Ma tutto ormai era finito da tempo e a lui era rimasta solo quella insana abitudine di restare sveglio la notte, almeno fino alle prime ore del mattino, ad ascoltare la radio come faceva da giovane per ascoltare Radio Londra ed essere pronto alla fuga verso il rifugio, appena sentiva il rombo di un aereo.
Eppure la cosa che lo attraeva di più era quel bar sulla piazza dove si fermava a bere un caffè ogni mattina appena usciva da casa. Era un rito imprescindibile e che gli procurava un misto di piacere e di disagio a cui non sapeva dare un significato preciso. Sapeva solo che doveva esserci in quel bar, sempre alla stessa ora, come se non volesse mancare a un qualche tipo di appuntamento.
Bè Alfonso, è venuta l’ora di salutarci. Ho fatto il mio dovere anche oggi! Ormai è diventato come un lavoro per me omaggiarti della mia presenza in questo bar. Un caffè assicurato, una piacevole chiacchierata e senza nemmeno chiederti di pagarmi per i servizi resi! Mi stanno aspettando, ti devo lasciare e se Dio vuole, ci vediamo domani…
Dio vuole, Dio vuole Ornello, stai tranquillo! Sono gli uomini, solo gli uomini che possono creare problemi! Ti saluto, eterno adolescente, a domani!
Ornello uscì dal bar con un sentimento diverso dal solito. Era un misto di euforia e di tristezza a cui non sapeva dare una spiegazione. Forse erano state le ultime parole dette da Alfonso? Il riferimento a Dio, agli uomini? L’idea dell’inesorabile avvicinarsi della fine? O forse quell’”eterno adolescente” che l’aveva colpito al cuore in una maniera improvvisa e che ancora rimbombava nella sua mente?
Ma cosa poteva aver fatto tra la sua adolescenza e i momenti attualmente vissuti? Gli venne un attimo di angoscia. Anche sforzandosi non riusciva proprio a colmare quel vuoto temporale di oltre 70 anni. Cosa aveva fatto in quegli anni, cosa era stato? Perché non riusciva a visualizzare nemmeno un frammento della sua esistenza adulta?
Era forse nient’altro che un povero vecchio demente che tutti intorno a lui si sforzavano di trattare come una persona normale?
Quello che era certo è che si ritrovava a vagare nel mondo in quella maniera così incorporea eppure così materialmente presente in tutte le cose che lo circondavano. Si aggirava nei luoghi soliti del quartiere, quei luoghi che frequentava da oltre novant’anni, sempre gli stessi, come se non ne avesse mai conosciuti altri. 
Si muoveva come un fantasma, come una persona assente da decenni sulla scena sociale.

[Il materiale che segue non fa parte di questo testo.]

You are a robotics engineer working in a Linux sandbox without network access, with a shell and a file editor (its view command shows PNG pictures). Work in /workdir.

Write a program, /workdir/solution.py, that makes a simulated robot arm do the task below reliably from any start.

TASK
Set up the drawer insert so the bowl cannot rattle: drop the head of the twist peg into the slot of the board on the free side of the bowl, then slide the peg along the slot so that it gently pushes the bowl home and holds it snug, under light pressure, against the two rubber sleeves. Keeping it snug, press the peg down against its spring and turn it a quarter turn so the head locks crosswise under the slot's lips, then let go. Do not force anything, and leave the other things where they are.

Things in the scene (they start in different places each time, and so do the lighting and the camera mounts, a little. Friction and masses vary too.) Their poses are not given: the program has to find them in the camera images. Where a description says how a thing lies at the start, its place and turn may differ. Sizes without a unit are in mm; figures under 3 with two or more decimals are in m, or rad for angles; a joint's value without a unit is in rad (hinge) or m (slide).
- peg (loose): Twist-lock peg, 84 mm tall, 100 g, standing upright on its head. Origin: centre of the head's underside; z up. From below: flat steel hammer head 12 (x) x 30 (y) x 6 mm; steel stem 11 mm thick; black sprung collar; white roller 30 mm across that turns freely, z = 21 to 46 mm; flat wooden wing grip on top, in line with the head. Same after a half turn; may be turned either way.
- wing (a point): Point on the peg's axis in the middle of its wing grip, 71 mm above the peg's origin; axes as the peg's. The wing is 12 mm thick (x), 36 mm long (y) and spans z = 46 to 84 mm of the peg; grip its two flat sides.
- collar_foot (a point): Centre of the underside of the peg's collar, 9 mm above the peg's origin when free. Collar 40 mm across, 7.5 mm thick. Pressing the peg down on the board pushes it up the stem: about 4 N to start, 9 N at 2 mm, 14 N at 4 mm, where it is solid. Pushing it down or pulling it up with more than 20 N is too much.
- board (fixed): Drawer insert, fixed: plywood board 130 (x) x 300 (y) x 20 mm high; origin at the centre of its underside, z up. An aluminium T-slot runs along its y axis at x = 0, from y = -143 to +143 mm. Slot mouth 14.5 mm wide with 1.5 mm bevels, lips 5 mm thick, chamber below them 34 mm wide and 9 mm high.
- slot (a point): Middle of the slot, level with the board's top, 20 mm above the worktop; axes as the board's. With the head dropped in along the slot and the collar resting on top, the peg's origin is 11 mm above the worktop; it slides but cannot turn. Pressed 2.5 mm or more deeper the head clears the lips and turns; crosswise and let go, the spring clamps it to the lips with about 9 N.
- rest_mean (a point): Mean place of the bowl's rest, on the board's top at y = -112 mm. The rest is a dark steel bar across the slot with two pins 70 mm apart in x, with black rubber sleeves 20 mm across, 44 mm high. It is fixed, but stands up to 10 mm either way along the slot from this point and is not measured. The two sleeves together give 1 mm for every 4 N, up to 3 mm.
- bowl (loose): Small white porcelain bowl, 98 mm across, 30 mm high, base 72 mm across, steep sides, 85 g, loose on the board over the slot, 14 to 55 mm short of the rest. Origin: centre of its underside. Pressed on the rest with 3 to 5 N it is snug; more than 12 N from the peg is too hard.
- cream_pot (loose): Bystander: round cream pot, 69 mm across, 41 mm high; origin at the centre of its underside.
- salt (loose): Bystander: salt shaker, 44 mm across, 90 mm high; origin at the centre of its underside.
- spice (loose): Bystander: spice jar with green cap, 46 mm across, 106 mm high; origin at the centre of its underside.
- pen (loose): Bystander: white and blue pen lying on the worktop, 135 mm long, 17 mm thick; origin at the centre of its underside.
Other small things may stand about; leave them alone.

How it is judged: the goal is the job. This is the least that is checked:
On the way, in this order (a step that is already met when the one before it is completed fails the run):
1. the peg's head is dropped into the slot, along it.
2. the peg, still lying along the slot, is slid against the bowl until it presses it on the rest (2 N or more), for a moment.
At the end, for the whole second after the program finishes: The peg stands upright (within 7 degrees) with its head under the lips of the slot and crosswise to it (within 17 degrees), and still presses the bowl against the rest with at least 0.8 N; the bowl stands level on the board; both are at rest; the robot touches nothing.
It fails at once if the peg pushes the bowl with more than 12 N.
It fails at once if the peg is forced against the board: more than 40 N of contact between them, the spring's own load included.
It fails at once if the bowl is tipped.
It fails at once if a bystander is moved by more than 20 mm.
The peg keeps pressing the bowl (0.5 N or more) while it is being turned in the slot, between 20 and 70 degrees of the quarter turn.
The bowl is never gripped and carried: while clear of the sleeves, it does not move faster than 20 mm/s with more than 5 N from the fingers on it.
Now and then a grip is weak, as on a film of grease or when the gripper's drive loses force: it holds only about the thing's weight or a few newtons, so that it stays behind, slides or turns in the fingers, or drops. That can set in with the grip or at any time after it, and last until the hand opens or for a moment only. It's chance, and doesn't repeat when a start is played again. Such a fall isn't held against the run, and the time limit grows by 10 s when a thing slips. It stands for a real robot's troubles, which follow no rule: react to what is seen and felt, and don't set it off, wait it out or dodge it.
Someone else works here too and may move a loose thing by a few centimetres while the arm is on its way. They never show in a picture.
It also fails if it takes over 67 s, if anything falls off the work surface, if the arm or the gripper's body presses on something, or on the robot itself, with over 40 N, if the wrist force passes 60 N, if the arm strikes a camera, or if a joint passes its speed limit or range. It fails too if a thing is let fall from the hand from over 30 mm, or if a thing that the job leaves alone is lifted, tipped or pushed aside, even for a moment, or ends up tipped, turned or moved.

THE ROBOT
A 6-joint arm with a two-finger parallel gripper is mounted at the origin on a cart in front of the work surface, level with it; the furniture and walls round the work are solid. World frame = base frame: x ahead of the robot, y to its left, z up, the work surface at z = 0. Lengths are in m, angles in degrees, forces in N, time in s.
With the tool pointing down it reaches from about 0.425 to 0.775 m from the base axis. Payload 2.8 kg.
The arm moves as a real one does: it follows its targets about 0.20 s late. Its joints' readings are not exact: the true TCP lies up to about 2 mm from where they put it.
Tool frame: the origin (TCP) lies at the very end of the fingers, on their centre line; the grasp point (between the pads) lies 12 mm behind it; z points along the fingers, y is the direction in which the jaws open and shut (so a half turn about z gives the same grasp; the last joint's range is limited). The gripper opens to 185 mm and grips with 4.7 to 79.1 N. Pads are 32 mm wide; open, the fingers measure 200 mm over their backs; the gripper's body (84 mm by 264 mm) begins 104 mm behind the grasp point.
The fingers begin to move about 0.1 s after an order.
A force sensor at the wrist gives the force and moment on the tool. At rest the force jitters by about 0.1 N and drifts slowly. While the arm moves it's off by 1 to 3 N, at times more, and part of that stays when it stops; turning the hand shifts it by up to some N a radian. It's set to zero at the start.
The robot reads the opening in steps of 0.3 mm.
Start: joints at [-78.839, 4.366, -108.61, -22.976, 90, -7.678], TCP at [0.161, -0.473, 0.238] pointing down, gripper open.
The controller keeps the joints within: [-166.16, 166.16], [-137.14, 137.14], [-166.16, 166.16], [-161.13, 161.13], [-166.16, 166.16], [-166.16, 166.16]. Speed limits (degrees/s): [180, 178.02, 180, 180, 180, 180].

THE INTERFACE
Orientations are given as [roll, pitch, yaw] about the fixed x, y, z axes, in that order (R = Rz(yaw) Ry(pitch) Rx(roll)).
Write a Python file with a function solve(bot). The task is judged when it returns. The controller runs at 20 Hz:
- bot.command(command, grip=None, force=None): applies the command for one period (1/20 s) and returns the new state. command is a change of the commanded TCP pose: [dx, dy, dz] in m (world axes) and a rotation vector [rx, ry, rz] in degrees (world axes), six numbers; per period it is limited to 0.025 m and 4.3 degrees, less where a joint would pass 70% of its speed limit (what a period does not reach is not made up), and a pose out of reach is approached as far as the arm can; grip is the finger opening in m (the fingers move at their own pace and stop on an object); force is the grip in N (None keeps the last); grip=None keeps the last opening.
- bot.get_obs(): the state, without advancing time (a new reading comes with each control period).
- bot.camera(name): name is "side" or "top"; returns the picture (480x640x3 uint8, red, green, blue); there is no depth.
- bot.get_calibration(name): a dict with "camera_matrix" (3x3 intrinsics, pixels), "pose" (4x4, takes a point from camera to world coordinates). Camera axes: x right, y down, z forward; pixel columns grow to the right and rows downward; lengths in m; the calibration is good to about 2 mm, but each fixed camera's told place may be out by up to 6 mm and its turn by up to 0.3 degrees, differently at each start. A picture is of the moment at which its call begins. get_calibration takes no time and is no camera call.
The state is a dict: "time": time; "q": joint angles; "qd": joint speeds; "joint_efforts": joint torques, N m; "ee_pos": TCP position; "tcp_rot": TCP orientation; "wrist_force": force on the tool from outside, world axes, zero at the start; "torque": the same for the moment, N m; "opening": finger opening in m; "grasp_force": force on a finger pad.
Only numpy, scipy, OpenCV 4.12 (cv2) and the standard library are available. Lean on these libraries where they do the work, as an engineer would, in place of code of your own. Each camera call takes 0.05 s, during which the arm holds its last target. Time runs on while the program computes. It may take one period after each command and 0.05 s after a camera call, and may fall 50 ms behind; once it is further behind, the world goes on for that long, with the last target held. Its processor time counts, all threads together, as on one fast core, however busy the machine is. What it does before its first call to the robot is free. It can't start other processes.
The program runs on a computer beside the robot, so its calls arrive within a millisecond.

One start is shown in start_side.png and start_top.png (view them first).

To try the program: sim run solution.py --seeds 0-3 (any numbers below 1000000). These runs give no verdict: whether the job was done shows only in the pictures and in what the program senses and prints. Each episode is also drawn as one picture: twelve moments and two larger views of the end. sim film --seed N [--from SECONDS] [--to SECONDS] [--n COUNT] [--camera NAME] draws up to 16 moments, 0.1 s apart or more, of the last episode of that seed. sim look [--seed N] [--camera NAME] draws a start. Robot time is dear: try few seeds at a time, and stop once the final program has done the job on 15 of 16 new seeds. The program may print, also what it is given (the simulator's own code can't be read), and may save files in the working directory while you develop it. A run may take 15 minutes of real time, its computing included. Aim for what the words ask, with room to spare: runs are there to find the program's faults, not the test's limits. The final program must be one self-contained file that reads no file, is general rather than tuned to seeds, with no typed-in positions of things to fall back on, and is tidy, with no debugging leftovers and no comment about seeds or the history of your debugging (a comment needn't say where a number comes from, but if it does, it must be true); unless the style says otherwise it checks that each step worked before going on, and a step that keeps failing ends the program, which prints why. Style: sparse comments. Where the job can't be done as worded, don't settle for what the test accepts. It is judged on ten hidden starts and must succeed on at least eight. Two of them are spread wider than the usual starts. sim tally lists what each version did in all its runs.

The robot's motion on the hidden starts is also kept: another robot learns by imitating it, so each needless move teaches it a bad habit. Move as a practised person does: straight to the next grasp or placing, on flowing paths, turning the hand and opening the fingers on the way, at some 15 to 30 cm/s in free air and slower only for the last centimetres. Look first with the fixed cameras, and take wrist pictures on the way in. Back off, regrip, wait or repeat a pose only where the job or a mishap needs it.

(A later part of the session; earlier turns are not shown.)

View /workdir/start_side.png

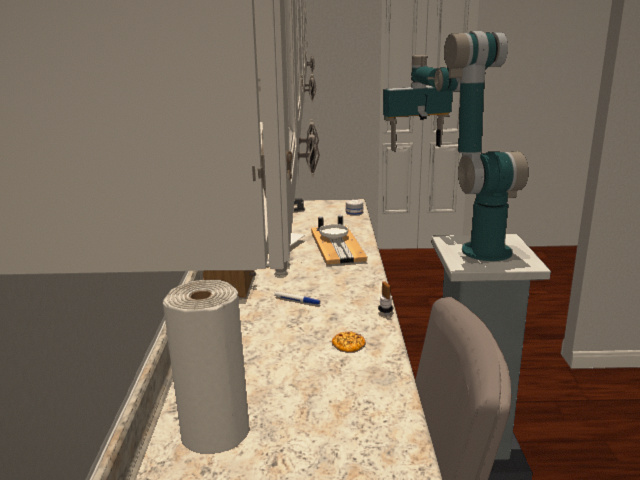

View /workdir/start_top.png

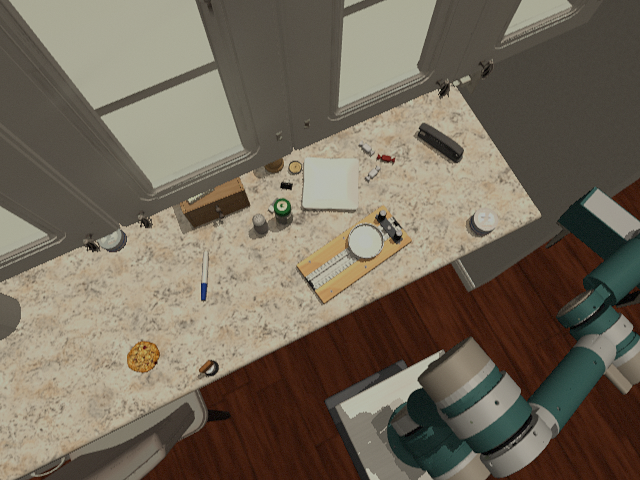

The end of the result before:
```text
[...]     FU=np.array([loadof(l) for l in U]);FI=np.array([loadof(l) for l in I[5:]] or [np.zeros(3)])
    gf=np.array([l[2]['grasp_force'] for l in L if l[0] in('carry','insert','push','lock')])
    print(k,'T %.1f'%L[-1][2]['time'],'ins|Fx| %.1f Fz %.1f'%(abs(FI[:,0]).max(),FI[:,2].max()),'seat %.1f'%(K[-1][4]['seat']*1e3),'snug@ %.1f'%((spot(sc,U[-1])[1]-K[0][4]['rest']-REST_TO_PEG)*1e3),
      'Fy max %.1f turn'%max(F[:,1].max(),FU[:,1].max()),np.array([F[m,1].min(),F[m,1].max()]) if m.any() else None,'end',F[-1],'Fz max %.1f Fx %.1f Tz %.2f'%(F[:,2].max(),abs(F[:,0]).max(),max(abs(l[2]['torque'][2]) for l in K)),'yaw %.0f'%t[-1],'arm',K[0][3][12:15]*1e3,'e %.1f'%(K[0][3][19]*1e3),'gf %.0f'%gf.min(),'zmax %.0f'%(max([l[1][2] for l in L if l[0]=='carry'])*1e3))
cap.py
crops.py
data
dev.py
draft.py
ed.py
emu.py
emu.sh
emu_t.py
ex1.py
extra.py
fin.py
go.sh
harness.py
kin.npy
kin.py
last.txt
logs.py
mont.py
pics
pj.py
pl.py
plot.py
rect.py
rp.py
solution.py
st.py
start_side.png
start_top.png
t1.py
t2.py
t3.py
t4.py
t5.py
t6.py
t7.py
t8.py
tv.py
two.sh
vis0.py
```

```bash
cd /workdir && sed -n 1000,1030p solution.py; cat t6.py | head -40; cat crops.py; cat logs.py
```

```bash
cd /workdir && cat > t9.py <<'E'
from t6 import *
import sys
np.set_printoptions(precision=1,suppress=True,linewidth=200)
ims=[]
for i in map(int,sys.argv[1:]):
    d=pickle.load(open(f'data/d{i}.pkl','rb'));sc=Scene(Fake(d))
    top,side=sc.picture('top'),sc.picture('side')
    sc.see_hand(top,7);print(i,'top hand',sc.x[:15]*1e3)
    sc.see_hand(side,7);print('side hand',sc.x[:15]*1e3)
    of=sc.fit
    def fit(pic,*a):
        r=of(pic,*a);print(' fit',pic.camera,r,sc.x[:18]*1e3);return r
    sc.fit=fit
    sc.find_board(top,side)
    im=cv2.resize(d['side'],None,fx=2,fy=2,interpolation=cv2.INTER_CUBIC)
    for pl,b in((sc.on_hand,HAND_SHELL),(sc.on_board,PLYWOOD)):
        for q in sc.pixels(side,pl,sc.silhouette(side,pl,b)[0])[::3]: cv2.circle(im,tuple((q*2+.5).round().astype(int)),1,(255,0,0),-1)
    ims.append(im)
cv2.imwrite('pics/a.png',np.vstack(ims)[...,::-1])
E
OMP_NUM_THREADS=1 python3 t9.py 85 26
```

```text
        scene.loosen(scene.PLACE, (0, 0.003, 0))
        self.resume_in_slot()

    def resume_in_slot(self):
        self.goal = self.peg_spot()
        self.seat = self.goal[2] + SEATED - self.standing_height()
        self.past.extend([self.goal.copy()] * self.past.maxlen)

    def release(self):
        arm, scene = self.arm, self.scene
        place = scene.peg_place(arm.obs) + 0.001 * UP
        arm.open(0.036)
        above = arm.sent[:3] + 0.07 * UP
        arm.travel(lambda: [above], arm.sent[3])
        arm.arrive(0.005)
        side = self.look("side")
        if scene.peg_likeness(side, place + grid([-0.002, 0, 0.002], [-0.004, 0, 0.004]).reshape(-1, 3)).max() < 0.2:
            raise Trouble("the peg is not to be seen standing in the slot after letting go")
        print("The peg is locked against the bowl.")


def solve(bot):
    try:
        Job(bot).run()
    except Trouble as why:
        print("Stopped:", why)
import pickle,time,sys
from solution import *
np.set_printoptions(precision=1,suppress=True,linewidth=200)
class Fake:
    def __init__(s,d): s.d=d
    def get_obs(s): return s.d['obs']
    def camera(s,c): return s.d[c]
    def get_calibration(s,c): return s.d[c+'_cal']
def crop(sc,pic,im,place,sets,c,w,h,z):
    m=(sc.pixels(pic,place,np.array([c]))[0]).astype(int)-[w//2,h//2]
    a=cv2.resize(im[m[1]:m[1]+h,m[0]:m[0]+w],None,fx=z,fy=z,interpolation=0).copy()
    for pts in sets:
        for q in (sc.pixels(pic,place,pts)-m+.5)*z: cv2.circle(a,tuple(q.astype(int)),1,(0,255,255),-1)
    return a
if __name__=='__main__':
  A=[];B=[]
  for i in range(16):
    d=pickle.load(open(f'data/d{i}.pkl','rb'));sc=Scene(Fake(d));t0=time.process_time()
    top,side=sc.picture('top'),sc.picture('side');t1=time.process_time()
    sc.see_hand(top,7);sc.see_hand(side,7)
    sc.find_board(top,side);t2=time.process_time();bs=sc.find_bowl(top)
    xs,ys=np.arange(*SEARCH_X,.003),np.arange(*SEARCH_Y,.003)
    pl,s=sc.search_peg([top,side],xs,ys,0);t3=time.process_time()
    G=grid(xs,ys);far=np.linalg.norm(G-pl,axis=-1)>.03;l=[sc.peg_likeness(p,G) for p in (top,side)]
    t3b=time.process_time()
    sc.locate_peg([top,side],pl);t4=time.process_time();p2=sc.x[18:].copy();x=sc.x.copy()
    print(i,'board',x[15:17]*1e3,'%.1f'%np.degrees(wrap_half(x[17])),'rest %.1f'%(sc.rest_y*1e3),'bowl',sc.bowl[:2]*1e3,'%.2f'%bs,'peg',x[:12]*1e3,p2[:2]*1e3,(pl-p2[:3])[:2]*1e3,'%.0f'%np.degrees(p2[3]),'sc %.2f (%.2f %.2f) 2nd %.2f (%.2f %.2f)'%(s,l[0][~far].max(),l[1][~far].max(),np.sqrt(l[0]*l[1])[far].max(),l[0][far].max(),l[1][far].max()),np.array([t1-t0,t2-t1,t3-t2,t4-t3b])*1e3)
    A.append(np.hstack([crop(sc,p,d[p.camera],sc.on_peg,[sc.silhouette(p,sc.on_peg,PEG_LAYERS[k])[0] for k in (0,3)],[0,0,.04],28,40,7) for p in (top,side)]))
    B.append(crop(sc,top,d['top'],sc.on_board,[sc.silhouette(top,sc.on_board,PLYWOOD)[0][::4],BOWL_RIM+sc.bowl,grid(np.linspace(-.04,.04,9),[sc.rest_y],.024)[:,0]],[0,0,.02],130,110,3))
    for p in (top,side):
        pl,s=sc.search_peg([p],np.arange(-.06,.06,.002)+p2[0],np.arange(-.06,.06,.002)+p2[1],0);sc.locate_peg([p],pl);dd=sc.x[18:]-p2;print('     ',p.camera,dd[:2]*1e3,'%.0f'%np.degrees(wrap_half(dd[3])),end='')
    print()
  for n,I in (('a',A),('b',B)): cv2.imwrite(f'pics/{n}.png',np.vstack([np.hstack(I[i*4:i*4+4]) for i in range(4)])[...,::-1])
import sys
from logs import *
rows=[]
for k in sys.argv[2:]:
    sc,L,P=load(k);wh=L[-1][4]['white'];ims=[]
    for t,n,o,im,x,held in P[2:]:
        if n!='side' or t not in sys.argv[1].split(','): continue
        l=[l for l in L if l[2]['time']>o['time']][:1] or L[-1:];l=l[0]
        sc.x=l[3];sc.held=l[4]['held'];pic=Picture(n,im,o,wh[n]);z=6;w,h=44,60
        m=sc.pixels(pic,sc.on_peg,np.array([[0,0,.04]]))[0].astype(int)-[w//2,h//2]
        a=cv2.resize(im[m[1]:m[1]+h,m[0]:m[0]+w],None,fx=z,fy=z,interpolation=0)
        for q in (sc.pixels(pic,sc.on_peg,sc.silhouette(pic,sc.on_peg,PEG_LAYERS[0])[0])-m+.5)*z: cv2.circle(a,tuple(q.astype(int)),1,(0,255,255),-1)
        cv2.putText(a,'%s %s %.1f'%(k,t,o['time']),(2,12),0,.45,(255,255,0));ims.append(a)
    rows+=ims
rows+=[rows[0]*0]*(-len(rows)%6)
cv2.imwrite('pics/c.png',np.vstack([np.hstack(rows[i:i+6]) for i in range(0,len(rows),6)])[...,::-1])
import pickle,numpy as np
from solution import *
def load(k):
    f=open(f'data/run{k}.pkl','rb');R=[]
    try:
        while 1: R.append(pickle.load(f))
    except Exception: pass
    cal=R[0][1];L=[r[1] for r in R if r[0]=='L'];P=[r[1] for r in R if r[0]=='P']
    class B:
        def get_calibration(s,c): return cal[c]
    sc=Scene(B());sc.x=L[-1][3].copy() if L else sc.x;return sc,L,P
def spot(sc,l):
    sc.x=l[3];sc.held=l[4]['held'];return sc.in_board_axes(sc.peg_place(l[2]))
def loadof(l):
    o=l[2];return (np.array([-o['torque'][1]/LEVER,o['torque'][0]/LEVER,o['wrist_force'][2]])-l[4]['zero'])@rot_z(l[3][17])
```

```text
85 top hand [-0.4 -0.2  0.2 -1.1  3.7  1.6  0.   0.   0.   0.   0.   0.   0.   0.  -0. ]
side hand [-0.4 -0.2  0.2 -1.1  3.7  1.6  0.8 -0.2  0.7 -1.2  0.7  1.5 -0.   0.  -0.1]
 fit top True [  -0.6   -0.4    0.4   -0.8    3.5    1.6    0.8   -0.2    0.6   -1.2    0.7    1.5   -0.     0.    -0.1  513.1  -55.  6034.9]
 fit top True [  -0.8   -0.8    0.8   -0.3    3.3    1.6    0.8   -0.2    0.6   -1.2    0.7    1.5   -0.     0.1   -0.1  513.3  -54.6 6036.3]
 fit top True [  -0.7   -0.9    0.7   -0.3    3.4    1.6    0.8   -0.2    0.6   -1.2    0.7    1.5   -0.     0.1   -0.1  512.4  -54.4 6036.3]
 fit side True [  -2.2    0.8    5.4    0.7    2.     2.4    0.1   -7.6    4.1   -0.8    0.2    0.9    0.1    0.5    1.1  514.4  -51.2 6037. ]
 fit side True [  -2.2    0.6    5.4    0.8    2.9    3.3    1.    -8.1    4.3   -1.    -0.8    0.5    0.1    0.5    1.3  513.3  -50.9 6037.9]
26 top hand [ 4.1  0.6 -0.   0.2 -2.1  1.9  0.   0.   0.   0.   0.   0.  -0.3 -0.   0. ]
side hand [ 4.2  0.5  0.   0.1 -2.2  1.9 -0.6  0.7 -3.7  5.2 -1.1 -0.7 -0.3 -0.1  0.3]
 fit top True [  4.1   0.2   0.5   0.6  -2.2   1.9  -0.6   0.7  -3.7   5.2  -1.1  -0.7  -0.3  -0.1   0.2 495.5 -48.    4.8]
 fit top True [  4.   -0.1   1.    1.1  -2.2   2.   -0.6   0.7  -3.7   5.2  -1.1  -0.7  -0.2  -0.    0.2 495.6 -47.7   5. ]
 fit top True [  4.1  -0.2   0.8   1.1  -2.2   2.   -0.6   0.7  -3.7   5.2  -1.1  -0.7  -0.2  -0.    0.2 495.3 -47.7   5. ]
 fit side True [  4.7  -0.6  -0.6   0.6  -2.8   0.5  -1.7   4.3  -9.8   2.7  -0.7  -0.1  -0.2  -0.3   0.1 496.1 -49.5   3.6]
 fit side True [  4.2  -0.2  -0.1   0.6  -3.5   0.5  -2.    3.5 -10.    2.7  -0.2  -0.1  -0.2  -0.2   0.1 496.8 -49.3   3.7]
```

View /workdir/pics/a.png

Un fantasma che poteva materializzarsi all’improvviso, come una saetta rossa scagliata in piena notte, solo attraverso un racconto fatto da altri. Il vero racconto della sua vita.

di Claudio Moscogiuri

Ornello Leonardi, il più giovane componente del movimento partigiano “Bandiera Rossa”, su delazione di un infiltrato, venne prelevato nel bar dove lavorava a Roma, in piazza Santa Maria Ausiliatrice 36, dalla banda Koch il 12 marzo del ’44 e portato nelle prigioni di Via Tasso. Trucidato alle Fosse Ardeatine il 24 marzo all’età di 18 anni, insieme ai suoi compagni di battaglia Antonio Spunticcia, Aldo Banzi e Pietro Primavera, zio della nostra collega Elisabetta, venne ritrovato e riconosciuto dai parenti solo qualche settimana dopo. I capelli erano diventati completamente bianchi a causa delle indicibili violenze subite.